Nós, 81 lideranças de 25 aldeias dos povos Mẽbêngôkre/Kayapó, Krahô e Kisedje, reunidos por ocasião da II Feira Mebengokré de Sementes Tradicionais, ocorrida na aldeia Mojkarakô, Terra Indígena Kayapó, entre os dias 12 a 16 de setembro de 2016, viemos manifestar o que se segue.

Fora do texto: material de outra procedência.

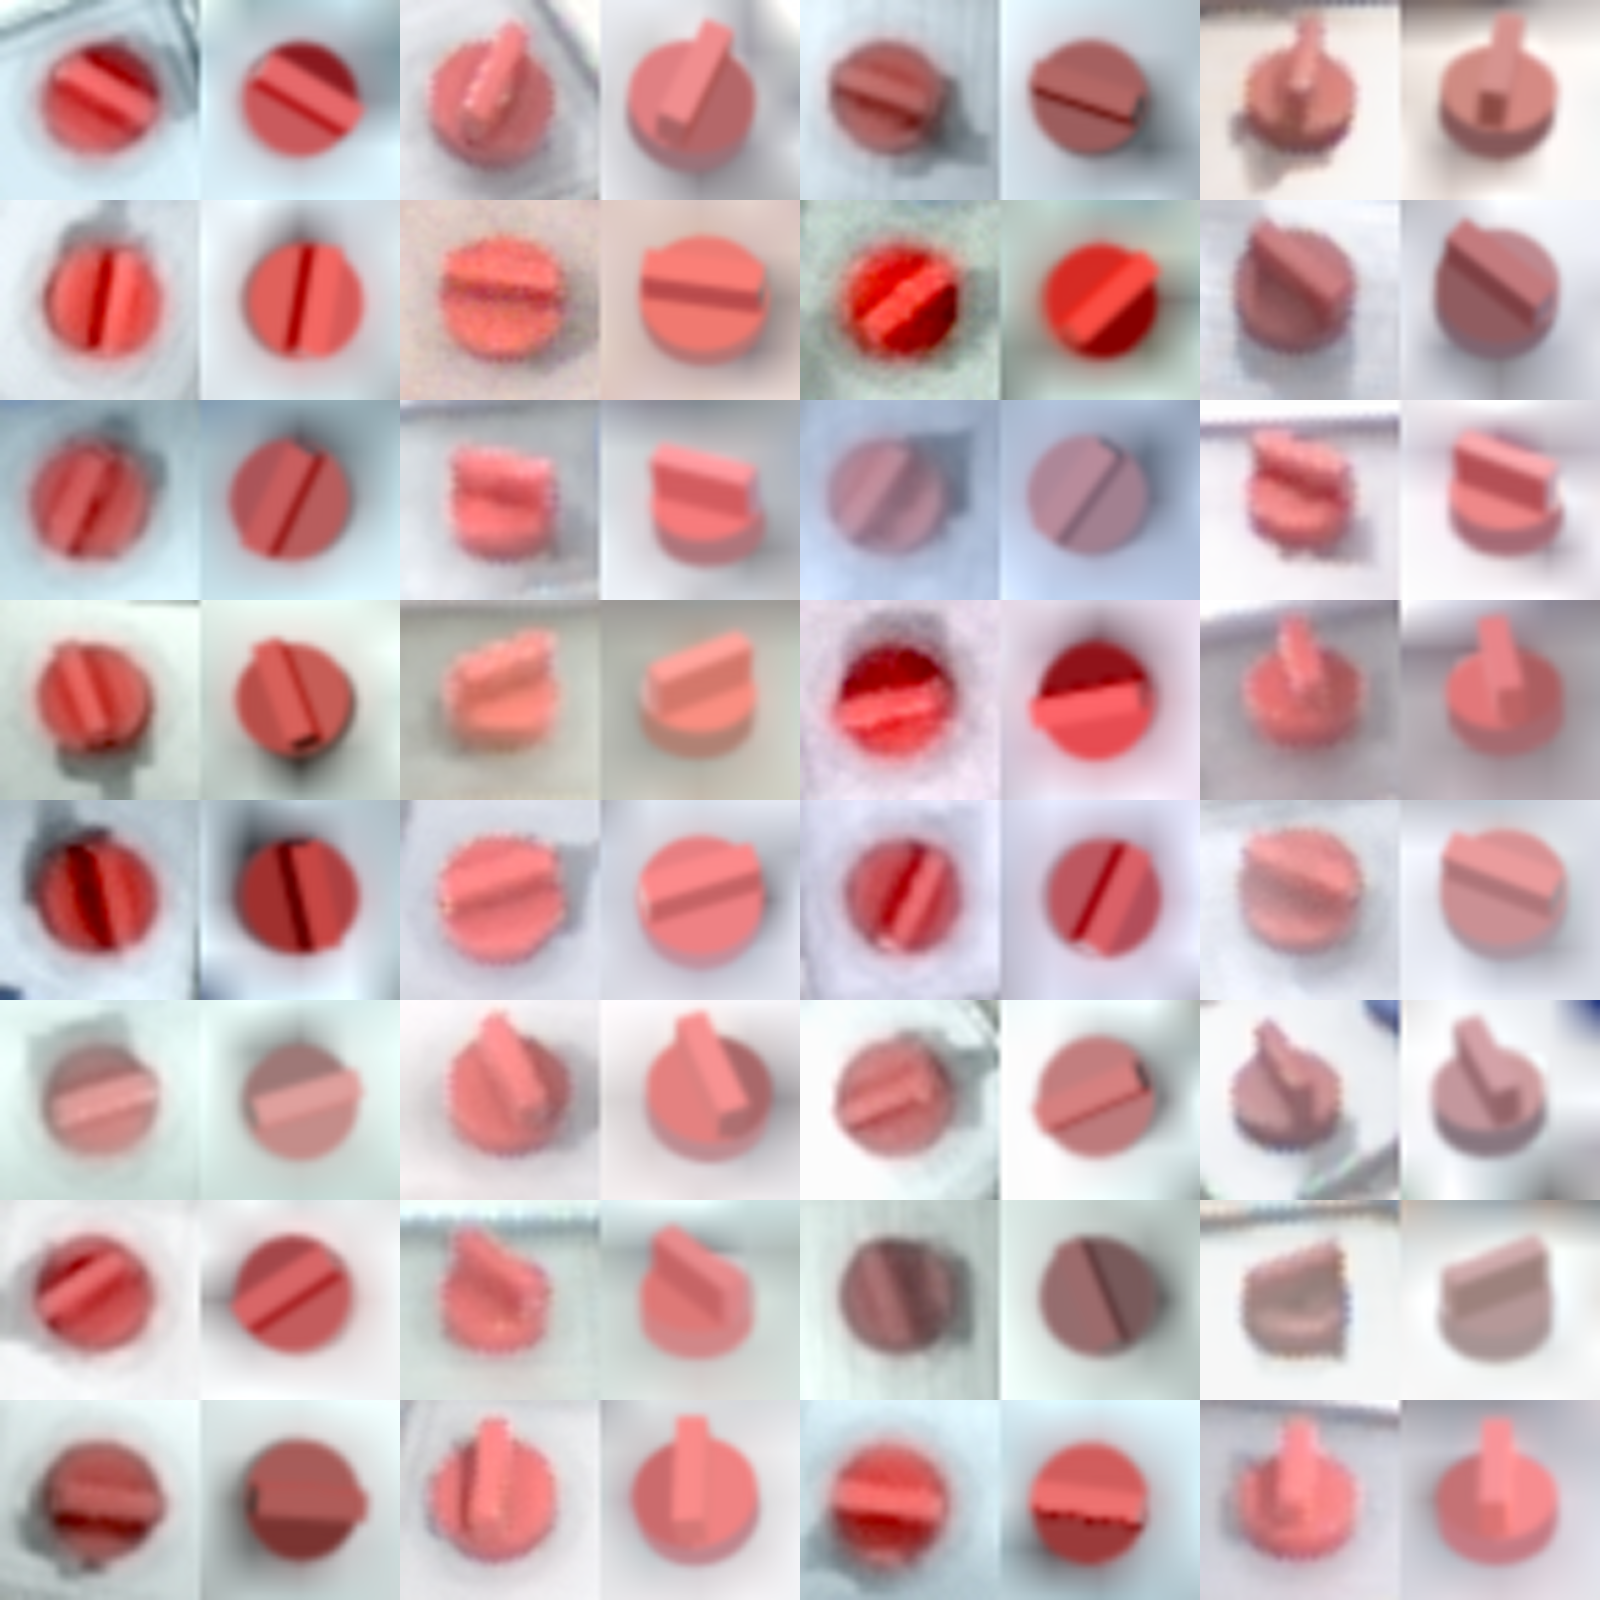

 Somos os primeiros donos desta terra que chamam Brasil e até hoje continuamos a preservar nossas matas, nossos rios, nossas sementes e nossa cultura;

 A Constituição de 1988 assegurou nossos direitos e não vamos aceitar que retirem nenhum deles;  Afirmamos mais uma vez que somos contra a PEC 215;

 Somos contra o PL 1610, que foi feito por um grande inimigo dos indígenas para autorizar mineração em nossos territórios;

 Somos contra o PL 13.123, que autoriza a biopirataria de nossos recursos naturais e conhecimentos;

 Não aceitamos o “marco temporal” como critério para a demarcação de Terras Indígenas;

 Nos solidarizamos à luta do Povo Guarani Kaiowá e a de todos os demais parentes que sofrem de forma mais violenta com a opressão do grande poder econômico sobre suas Terras e recursos, com a participação, conivência ou omissão dos três poderes da República;

 Exigimos a imediata instituição do Programa Nacional para a Redução do Uso de Agrotóxicos (PRONARA);

 Exigimos que sejam urgentemente implantadas faixas de proteção ambiental no entorno de Terras Indígenas, proibindo o uso de transgênicos e a pulverização de agrotóxicos;

 Solicitamos que o PLANAPO – Plano Nacional de Agroecologia e Produção Orgânica fortaleça o diálogo com os povos indígenas e incorpore mais ações para a promoção da soberania alimentar e nutricional, a conservação de sementes tradicionais e a geração de renda;

 Que seja garantido aos produtos da Sociobiodiversidade a isenção de impostos;

 Não aceitamos o projeto do MATOPIBA, que só favorece o grande produtor;

 Desde a chegada do branco, nossas terras nunca deixaram de ser invadidas. Mas nós não temos medo e não vamos parar de lutar;

 Exigimos uma cadeira para uma liderança Kayapó no Conselho Nacional de Política Indigenista – CNPI, responsável pela elaboração, acompanhamento e implementação de políticas públicas voltadas aos povos indígenas. E que este órgão colegiado não seja de caráter consultivo, mas sim deliberativo;

 Exigimos ser escutados em todos os projetos de lei que nos afetem e que nossas opiniões sejam respeitadas;

 Estamos atentos ao momento político conturbado pelo qual passa o Brasil, acompanhando de perto todos os atos deste novo governo que assumiu o país sem ter sido eleito pelo Povo. Exigimos desde já uma porta de diálogo aberta com os Povos Indígenas. Iremos à Brasília conversar com o novo Governo, e queremos ser recebidos, escutados e respeitados;

 Por fim, esperamos que a sociedade brasileira, inclusive aqueles que nos têm atacado reiteradamente, perceba a contribuição fundamental que os povos indígenas representam para as presentes e futuras gerações, para a qualidade do ar que respiramos e da água que bebemos, e que possamos conviver de forma pacífica e respeitosa, e trabalhar juntos por um Brasil e um mundo melhor.